El glamuroso estilista de las estrellas ha sido acusado de hacer revelaciones explosivas en apartamentos de lujo en Nueva York y Los Ángeles.
Bryant Simmons, de 36 años, trabajó en el minorista de alta gama vistiendo a personas como Katie Holmes, Rosie Huntington-Whiteley y Olivia Palermo hasta octubre, cuando reveló que fue “despedido” en una “reunión improvisada de rutina de recursos humanos”.
Luego, alrededor del Día de Acción de Gracias, se creó una nueva y misteriosa cuenta de Instagram llamada @bryantsimmonsisascammer, lo que provocó que Simmons se volviera frenético al enardecer la escena social de Nueva York y Los Ángeles.
Ahora, varios excompañeros, compañeros de cuarto y amigos han abordado la saga Feria de la vanidad La historia acusaba a Simmons de ocupar sus apartamentos, negarse a pagar el alquiler, utilizar tarjetas de cliente para financiar su propio estilo de vida lujoso y robar a sus empleadores.
La cuenta estaba dirigida por su excompañera de cuarto Arya Toufanian, quien supuestamente alquiló una habitación en su apartamento del Soho a Simmons en febrero de 2025.
En noviembre, el acuerdo se vino abajo después de que Simmons supuestamente no pagara el alquiler a tiempo durante varios meses seguidos.
En octubre, lo despidieron misteriosamente de su trabajo en la marca de moda Khaite, que ha estado vistiendo a celebridades desde su lanzamiento en 2016.
“Fue una típica reunión improvisada de recursos humanos”, escribió en un post de Instagram en ese momento.
El glamoroso estilista personal de las estrellas ha sido acusado de hacer revelaciones explosivas en apartamentos de lujo en Nueva York y Los Ángeles.
Bryant Simmons, de 36 años, trabajó en la tienda minorista de lujo vistiendo a celebridades como Katie Holmes, Rosie Huntington-Whiteley y Olivia Palermo hasta octubre, cuando reveló que fue “despedido” en una “reunión rutinaria de contingencia de recursos humanos”.

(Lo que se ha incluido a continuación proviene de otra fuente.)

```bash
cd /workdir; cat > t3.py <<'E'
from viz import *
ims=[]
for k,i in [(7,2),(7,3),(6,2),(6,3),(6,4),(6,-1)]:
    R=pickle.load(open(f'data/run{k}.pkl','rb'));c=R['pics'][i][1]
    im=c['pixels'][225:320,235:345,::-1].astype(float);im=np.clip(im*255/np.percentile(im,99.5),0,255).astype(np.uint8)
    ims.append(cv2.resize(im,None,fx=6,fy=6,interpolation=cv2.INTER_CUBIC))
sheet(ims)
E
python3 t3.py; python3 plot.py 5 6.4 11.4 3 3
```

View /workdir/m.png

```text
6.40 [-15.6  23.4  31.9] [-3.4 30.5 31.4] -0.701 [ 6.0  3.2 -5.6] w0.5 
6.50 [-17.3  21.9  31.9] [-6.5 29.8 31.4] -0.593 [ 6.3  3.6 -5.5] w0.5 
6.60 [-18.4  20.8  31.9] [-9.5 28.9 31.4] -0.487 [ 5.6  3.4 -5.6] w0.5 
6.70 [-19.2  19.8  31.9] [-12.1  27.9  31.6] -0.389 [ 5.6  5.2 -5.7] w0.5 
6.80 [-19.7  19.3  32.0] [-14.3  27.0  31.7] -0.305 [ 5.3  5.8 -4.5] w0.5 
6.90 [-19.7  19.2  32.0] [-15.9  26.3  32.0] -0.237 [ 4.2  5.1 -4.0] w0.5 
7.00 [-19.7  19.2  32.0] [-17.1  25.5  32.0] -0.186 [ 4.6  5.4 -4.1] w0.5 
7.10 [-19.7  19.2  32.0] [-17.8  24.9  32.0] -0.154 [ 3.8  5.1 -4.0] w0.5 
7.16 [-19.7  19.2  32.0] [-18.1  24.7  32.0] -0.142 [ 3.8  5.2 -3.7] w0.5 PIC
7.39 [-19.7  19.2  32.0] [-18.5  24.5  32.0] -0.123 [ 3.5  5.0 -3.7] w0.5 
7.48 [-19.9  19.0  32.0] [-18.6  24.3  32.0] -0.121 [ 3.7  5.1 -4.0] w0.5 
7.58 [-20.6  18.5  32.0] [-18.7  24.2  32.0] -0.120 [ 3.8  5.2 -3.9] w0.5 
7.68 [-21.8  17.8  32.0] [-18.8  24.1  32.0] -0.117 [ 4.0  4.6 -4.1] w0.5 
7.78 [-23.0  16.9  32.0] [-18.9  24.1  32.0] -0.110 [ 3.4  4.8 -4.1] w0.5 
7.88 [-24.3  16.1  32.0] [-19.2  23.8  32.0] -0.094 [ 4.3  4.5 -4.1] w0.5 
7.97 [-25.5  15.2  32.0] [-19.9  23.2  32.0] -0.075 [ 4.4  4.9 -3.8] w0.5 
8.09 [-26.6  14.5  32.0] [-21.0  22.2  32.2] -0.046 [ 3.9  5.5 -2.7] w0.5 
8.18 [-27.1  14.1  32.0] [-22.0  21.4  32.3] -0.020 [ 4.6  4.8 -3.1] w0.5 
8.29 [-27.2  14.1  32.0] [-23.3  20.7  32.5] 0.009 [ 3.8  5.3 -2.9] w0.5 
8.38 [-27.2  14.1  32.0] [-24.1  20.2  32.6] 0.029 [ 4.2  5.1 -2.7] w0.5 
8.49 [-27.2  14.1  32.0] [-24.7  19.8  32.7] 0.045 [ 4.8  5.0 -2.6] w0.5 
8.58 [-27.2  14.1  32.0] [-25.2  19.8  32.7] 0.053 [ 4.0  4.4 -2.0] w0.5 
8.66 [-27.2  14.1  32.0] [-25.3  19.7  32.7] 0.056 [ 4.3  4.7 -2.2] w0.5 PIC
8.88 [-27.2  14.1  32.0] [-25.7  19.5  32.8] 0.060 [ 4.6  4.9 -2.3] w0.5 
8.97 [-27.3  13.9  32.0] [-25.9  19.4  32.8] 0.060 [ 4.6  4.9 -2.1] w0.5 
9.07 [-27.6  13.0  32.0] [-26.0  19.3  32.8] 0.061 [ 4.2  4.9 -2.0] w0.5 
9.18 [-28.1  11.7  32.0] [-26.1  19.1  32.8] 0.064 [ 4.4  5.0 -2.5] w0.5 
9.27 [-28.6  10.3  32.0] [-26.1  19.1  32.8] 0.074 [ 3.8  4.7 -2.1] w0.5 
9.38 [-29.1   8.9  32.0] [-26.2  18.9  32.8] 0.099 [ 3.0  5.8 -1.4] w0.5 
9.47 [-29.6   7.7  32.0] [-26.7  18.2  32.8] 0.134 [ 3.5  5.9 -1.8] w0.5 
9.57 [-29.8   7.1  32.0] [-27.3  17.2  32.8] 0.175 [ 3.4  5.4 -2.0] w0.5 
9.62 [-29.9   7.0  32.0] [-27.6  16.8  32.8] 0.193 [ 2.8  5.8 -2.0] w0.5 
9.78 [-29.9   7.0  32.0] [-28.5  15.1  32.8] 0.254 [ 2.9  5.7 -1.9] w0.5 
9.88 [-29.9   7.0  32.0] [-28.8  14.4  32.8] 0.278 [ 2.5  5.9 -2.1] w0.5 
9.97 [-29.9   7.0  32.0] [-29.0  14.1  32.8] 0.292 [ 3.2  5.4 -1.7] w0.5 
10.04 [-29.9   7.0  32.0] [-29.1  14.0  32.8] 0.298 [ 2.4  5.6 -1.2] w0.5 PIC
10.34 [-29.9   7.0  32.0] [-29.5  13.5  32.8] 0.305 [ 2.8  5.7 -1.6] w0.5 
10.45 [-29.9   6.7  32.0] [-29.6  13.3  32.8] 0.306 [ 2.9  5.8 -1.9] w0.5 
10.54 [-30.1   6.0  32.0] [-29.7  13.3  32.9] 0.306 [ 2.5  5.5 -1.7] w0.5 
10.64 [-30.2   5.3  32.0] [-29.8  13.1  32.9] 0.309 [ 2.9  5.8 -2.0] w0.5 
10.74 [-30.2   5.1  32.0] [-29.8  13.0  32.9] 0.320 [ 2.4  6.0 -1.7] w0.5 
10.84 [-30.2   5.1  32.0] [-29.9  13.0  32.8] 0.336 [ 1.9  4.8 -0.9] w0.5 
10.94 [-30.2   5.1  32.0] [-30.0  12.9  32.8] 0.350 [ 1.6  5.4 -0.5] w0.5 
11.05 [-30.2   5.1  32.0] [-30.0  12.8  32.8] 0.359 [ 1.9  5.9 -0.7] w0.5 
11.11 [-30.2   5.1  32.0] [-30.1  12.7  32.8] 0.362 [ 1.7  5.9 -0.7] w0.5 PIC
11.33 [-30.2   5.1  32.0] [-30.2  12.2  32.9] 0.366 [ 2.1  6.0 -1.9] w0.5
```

“Me despidieron porque llegué tarde: respondía llamadas, correos electrónicos y mensajes de texto las 24 horas del día, los 7 días de la semana y trabajaba en días festivos para adaptarme a las necesidades y horarios de los clientes. Me despidieron”.
También han circulado rumores sobre transacciones no autorizadas con tarjetas de crédito que se facturan a los clientes.
Según Toufanian, Simmons una vez pagó el alquiler con una tarjeta que pertenecía a uno de sus clientes y fue enviada a través de ‘Khaithe Clothing’.
En otro caso se envió otro pago parcial del alquiler con el nombre: ‘Jacket’.
La persona que usó la tarjeta pidió no ser identificada, pero informó a Vanity Fair lo que creía que era una actividad fraudulenta en su tarjeta a la gerencia de Khaite.
Simmons niega completamente las acusaciones e insiste en que “no le quitó nada a nadie”.
“Todo el mundo quiere ser famoso”, dice sobre la lista de colaboradores del artículo.
“Y soy la única persona a la que no le importa la fama… Todo neoyorquino está realizando algún tipo de estafa”.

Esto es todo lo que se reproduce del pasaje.